For The Three Months Ended June 30, 2009 Compared to The Three Months Ended June 30, 2008.

Net Income

Segment net income decreased $4,461, or 14%, to $27,894 for Second Quarter 2009 from $32,355 for Second Quarter 2008. The decrease was primarily the result of continued unfavorable credit insurance loss experience in the United Kingdom ("UK"), due to the high unemployment rates, and duration of unemployment, and a decrease of $7,357 (after-tax) of net investment income due to lower average invested assets and lower investment yields in Second Quarter 2009 compared with Second Quarter 2008. These decreases were partially offset by improved underwriting results from our domestic service contract business.
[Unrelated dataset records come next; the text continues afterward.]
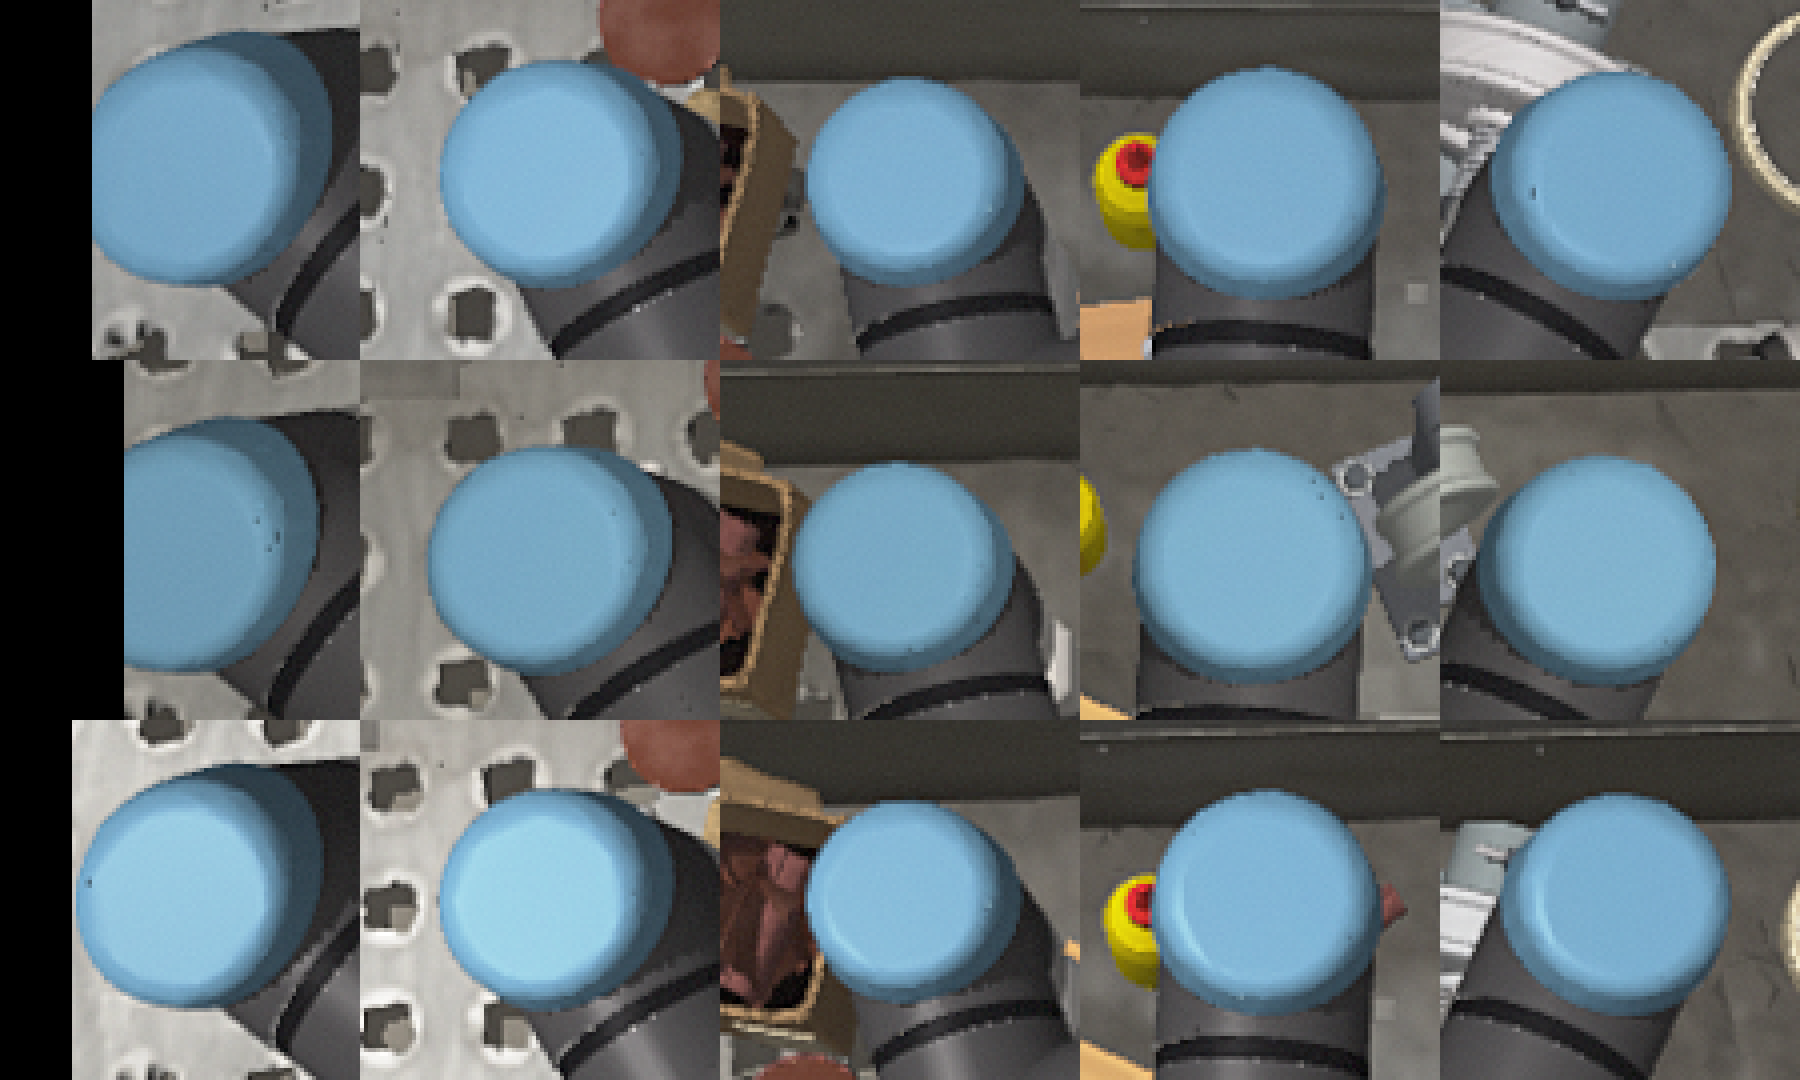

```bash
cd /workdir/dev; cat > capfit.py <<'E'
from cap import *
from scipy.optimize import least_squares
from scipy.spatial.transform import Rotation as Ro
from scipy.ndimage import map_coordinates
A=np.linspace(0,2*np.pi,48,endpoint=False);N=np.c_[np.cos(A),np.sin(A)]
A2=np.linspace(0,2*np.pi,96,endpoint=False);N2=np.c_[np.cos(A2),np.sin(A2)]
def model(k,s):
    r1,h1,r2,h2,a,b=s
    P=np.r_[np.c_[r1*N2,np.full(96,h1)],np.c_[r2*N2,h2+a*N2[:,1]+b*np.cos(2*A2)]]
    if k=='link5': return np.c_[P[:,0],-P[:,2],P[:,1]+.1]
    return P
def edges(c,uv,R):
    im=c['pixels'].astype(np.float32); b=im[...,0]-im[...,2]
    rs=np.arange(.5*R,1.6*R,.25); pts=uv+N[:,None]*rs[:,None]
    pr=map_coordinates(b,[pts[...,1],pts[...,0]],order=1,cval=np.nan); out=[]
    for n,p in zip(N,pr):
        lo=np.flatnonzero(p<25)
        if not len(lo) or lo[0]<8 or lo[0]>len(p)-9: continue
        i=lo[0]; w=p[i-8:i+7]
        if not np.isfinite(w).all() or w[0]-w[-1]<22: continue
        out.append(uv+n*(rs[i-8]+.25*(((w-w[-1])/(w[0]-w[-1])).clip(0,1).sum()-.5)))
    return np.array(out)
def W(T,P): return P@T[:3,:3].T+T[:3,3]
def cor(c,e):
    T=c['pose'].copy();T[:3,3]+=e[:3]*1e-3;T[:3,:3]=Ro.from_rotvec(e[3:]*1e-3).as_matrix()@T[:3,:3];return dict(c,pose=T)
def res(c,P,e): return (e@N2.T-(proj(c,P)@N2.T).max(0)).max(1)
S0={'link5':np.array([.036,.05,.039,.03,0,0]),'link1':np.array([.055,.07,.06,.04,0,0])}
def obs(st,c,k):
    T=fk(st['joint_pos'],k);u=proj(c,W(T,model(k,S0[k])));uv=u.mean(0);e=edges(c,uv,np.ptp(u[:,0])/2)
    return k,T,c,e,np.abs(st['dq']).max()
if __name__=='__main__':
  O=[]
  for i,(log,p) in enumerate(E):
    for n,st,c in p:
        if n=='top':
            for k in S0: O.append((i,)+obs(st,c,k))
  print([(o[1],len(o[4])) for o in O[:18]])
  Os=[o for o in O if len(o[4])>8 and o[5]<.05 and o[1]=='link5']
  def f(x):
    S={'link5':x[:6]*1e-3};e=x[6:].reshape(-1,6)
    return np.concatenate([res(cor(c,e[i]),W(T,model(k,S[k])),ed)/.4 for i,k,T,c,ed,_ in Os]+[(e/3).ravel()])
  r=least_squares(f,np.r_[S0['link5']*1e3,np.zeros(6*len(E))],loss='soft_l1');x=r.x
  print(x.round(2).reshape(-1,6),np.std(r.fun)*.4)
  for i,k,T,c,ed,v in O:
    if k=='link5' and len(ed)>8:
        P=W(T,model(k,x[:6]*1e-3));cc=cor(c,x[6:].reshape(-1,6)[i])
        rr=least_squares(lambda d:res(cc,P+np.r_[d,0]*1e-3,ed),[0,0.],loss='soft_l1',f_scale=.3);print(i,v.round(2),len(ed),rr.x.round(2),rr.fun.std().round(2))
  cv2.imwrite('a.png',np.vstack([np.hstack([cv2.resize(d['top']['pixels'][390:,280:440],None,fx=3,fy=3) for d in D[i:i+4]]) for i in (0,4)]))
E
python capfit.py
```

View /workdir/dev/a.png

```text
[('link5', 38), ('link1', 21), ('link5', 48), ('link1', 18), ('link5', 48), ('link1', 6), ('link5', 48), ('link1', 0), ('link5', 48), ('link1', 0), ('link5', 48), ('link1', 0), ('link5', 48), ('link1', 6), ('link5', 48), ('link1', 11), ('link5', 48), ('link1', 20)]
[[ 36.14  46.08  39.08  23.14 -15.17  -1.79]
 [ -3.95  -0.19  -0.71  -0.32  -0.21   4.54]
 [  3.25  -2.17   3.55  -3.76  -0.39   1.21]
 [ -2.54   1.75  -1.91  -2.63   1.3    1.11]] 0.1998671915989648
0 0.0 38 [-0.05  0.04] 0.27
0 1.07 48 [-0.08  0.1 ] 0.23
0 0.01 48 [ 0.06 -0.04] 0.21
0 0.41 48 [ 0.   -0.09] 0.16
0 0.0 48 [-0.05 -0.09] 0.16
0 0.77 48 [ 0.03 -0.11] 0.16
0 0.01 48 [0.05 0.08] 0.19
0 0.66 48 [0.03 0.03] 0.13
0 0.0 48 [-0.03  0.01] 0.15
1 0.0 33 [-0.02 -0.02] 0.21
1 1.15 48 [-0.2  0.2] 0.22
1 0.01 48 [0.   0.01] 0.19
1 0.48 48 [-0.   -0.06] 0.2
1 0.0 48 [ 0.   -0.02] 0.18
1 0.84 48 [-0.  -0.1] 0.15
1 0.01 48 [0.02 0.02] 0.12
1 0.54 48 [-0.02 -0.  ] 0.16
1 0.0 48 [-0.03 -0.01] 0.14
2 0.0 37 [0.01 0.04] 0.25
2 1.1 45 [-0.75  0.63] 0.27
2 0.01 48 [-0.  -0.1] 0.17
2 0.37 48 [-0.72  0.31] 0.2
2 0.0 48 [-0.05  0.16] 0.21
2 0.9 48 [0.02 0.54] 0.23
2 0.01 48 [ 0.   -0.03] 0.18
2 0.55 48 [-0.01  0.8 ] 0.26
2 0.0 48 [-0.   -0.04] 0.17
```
In addition, Second Quarter 2008 net income included a loss from a discontinued credit life product in Brazil of $6,900 (after-tax).

Total Revenues

Total revenues decreased $40,721, or 5%, to $816,001 for Second Quarter 2009 from $856,722 for Second Quarter 2008. The decrease is mainly attributable to reduced net earned premiums and other considerations of $33,694, primarily resulting from our application of Statement of Financial Accounting Standards ("FAS") No. 97, (see Note 2) for new Preneed life insurance policies in which death benefit increases are determined at the discretion of the Company. The difference between reporting in accordance with FAS 97 compared with FAS 60 is not material but impacted various income statement captions including net earned premiums and other considerations; however it had no impact on our overall net income. Absent this item, net earned premiums would have increased by approximately $10,000, or 1%. This increase was partially offset by the continued runoff of our domestic credit insurance and the Preneed independent U.S. businesses as well as the unfavorable impact of change in foreign exchange rates, as the U.S. dollar strengthened against international currencies. Also contributing to the decrease in revenues was lower net investment income of $11,319, or 10%, primarily due to lower average invested assets and lower investment yields. Fees and other income increased $4,292, or 9%, primarily from the continued growth of our international service contract business resulting from acquisitions made in the latter part of 2008 and the application of FAS 97 for our Preneed business.

Gross written premiums decreased $171,472, or 19%, to $728,574 for Second Quarter 2009 from $900,046 for Second Quarter 2008. Gross written premiums from our domestic service contract business decreased $150,851, primarily due to a client bankruptcy as well as lower premiums related to a decrease in retail and auto sales. Gross written premiums from our international credit business decreased $16,802, primarily driven by unfavorable impact of changes in foreign exchange rates combined with a slowdown in the UK mortgage credit market. This was partially offset by growth in other countries from increased marketing efforts and strong client production. Gross written premiums from our domestic credit insurance business decreased $16,280, due to the continued runoff of this product line. Gross written premiums from our international service contract business decreased $12,220, primarily the result of the unfavorable impact of changes in foreign exchange rates. This was partially offset by growth from both new and existing clients, which is consistent with our international expansion strategy. Other domestic gross written premiums increased $26,909, entirely driven by a temporary new program, which started and ended in Second Quarter 2009. Preneed face sales increased $5,404 due to increased sales initiatives.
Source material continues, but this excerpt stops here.